Bro, I am old as shit.
I will be the first to admit that I am probably closer to death than I am to birth. I have been out of high school longer than I was in school (and I fucking graduated college bro!). Yeah I get it, though when I look in the mirror and see a vibrant youngster with the good looks of the guy who played Robocop and a taut scrotum; the reality is that my ball skin is mad loose and the kids all laugh at me when I yell at them about walking on my lawn.
Still, I like to feel young and beautiful, who the Fuck doesn’t? Well with the exception of those people that ugly themselves up a little extra in a feeble attempt to opt out of humanities vein obsession with beauty, and Tom, who is a fucking handsome son of a bitch.
Now, thanks to Adult Problems by Violent Bullshit I get to feel young, vibrant and like it is still cool if I break 40 ounce bottles in the street. Adult Problems is 13 minutes that kicks the shit out of you, leaves you bloodied and with a torn shirt, and a shit ton of bro hugs. I fucking love it. Fast, aggressive, furious, and in the cut; Violent Bullshit have captured the sound of a day gone by and manage to make it vital and current.

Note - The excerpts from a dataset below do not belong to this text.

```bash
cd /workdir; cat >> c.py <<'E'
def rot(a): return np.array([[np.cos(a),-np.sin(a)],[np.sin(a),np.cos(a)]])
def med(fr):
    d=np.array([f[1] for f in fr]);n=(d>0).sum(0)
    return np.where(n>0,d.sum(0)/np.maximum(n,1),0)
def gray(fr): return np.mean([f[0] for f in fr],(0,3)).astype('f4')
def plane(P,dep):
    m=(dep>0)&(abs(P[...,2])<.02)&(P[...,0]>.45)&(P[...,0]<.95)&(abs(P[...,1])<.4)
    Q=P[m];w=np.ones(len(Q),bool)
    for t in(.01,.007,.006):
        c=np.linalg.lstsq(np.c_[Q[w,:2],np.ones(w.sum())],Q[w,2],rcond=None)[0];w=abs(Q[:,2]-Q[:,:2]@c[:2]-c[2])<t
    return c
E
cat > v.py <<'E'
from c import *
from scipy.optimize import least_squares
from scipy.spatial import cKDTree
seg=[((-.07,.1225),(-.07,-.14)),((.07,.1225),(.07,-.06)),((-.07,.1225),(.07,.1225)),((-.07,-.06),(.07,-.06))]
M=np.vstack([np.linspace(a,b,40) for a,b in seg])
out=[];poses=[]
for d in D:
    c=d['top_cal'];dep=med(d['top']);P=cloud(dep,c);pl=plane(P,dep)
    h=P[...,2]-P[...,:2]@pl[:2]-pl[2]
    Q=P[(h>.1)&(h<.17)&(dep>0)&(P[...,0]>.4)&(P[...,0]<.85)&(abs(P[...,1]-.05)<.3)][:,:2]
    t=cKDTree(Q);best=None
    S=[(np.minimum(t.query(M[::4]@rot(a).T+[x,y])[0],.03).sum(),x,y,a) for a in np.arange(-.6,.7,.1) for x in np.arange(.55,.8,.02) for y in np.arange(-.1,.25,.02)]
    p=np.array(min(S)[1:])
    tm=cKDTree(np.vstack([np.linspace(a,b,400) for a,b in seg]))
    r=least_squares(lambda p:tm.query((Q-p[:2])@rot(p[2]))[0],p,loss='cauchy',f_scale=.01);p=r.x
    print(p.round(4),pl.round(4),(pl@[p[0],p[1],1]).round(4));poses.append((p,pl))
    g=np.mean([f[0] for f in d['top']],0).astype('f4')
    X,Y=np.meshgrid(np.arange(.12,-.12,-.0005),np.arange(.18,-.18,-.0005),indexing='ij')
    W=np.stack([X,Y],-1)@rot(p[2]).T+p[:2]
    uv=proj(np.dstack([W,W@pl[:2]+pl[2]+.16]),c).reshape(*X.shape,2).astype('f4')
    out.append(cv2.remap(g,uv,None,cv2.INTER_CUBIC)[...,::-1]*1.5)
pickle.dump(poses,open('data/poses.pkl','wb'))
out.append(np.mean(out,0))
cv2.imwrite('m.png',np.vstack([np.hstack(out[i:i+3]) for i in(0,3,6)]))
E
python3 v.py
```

In a lot of ways it sounds like the love child of EYEHATEGOD, Nuclear Assault, the Circle Jerks. The riffs are catchy as shit, in the way that Scott Ian’s early SOD riffs were, the type of thing that immediately gives you goose bumps and a bit of chub.

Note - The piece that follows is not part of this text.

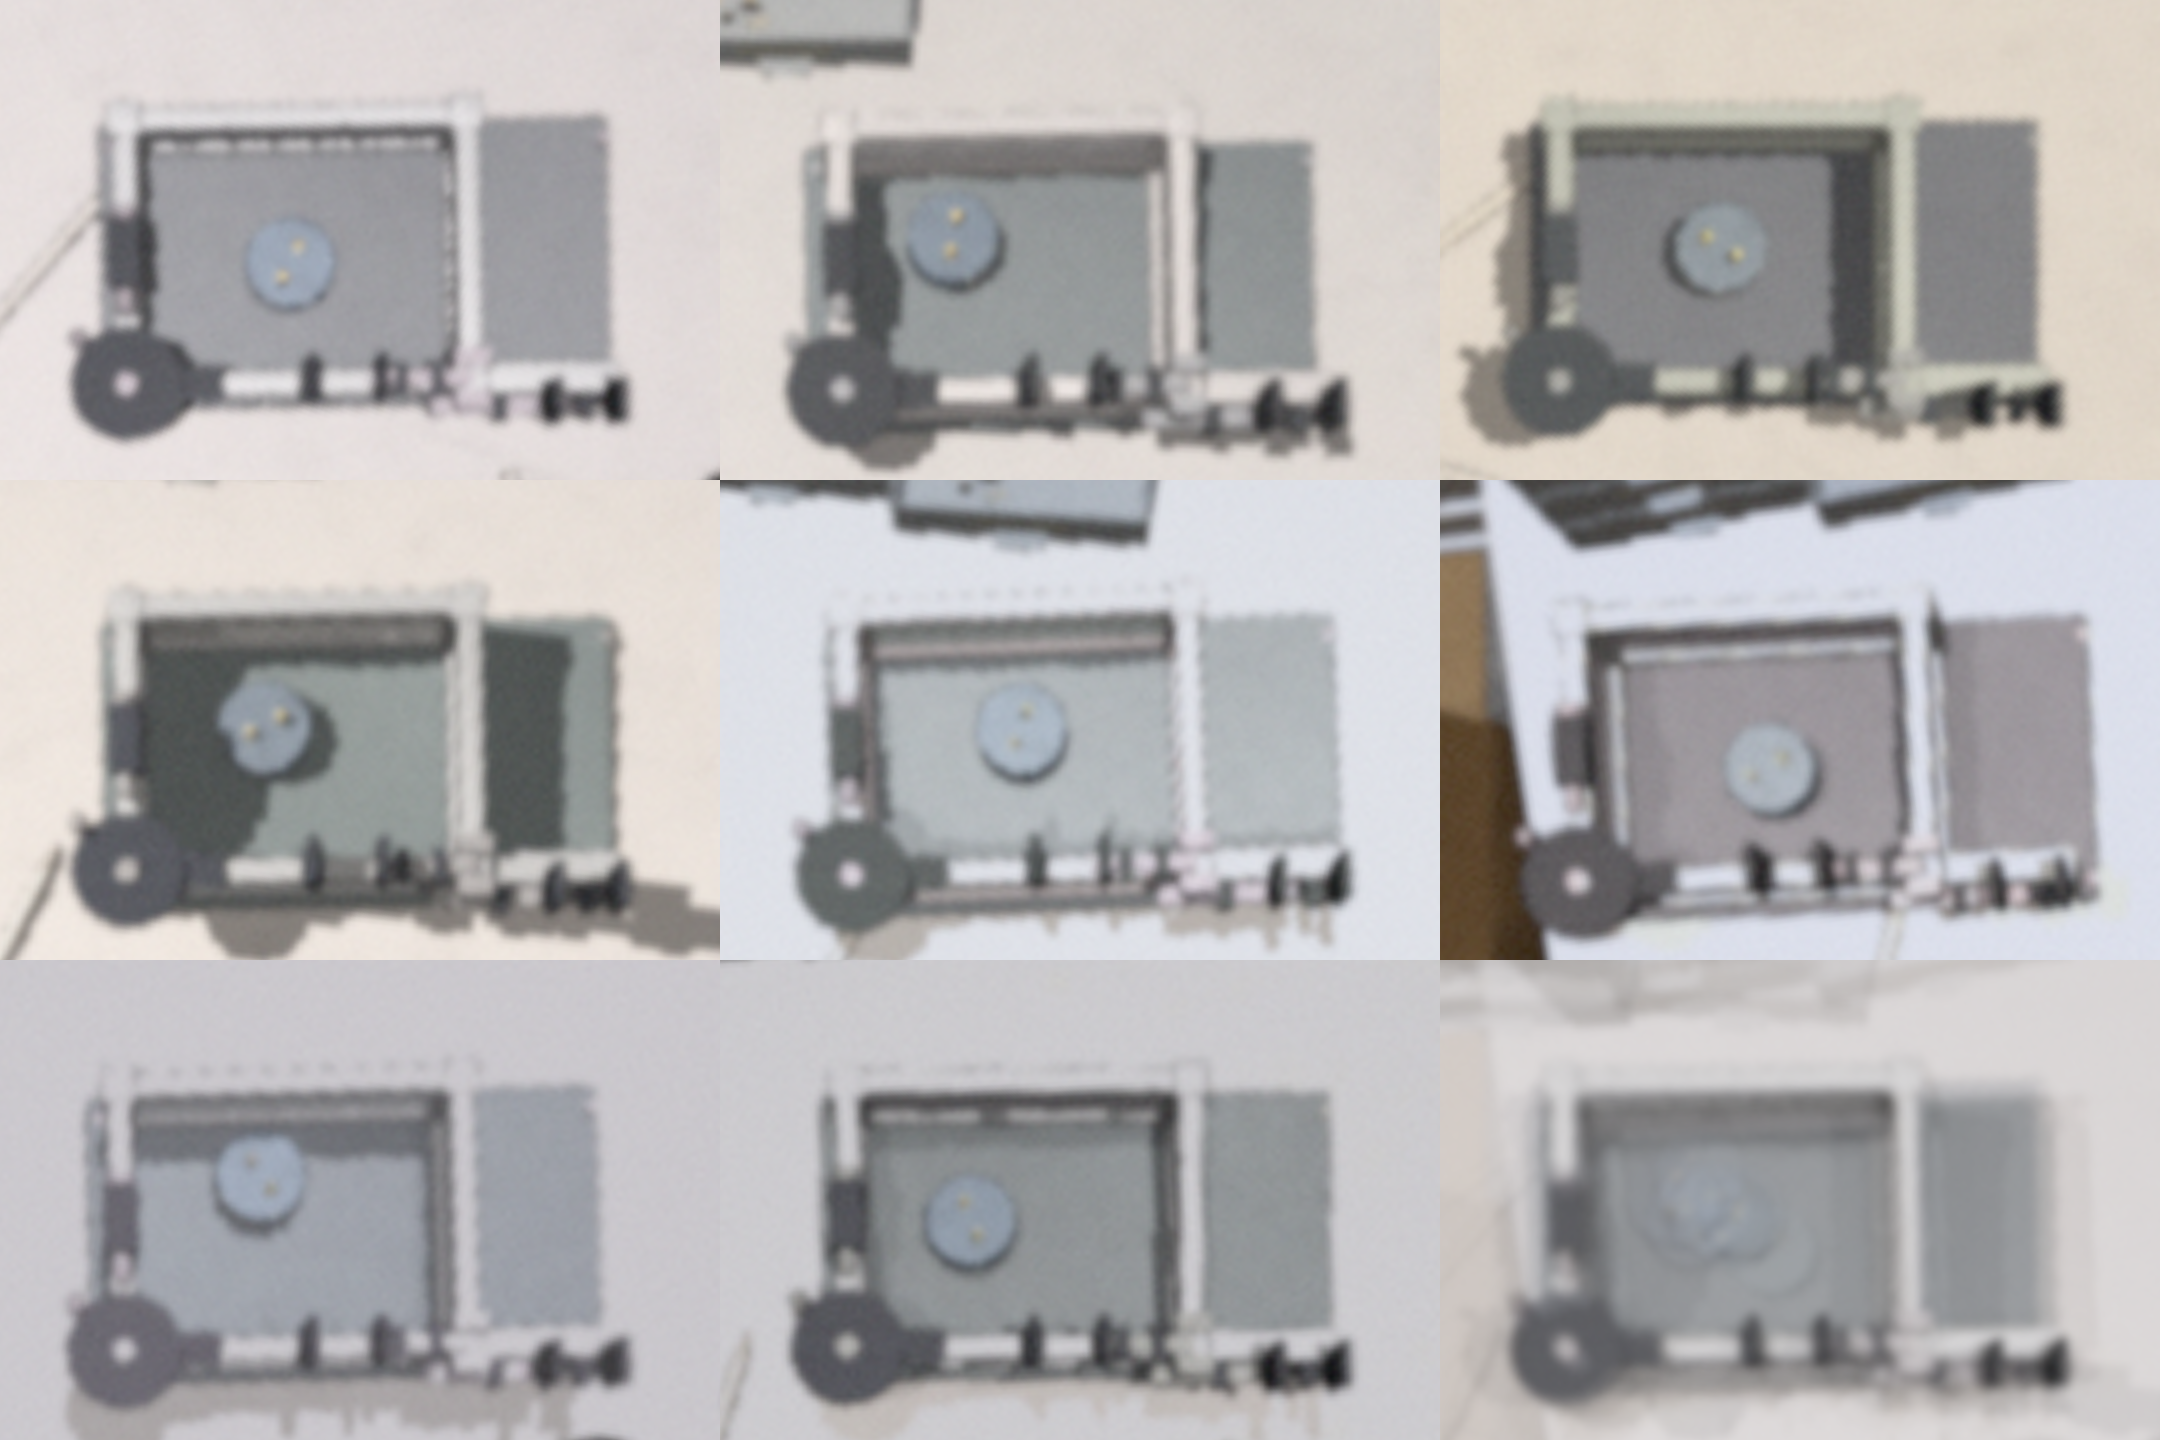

I have spent more nights than I care to remember driving back from my parents with my 2 year old sleeping in the back seat while playing Adult Problems just quiet enough that she won’t wake up and just loud enough that I can still get all tits out to it. If you ever see me on Fort Hamilton Parkway and it looks like I am beating the shit out of the steering wheel while in the midst of an epileptic seizure worry not, because I am just listening to Violent Bullshit.
Tracks like Theme Song, Getaway, Insanity, Theater Sports, Pot Friend and Stupid make me want to break shit. I don’t care what, just random shit. I want to put my fist through something. Usually I get so worked up that I just walk my dogs and sort of skip down the block like a glam rock princess with a ball sack full of sass and caramels.
I like to close my eyes when I listen to 1982, Toshi Brains, We Don’t Like You, Read & Write, Seattle Fuck Off and My Band Just Doesn’t Understand Me and remember my trip to the Jersey Shore with Dr. Jim and Mikey D, right after high school, when I bought a Gorilla Biscuits shirt because I’ll be god damned if wearing that shirt to college on the very first day wasn’t the apex of my cool, and these songs being that feeling back in spades. SPADES BRO!
And Super Party, well Super Party might be the best song I have ever heard.
I love the shit out of these pricks.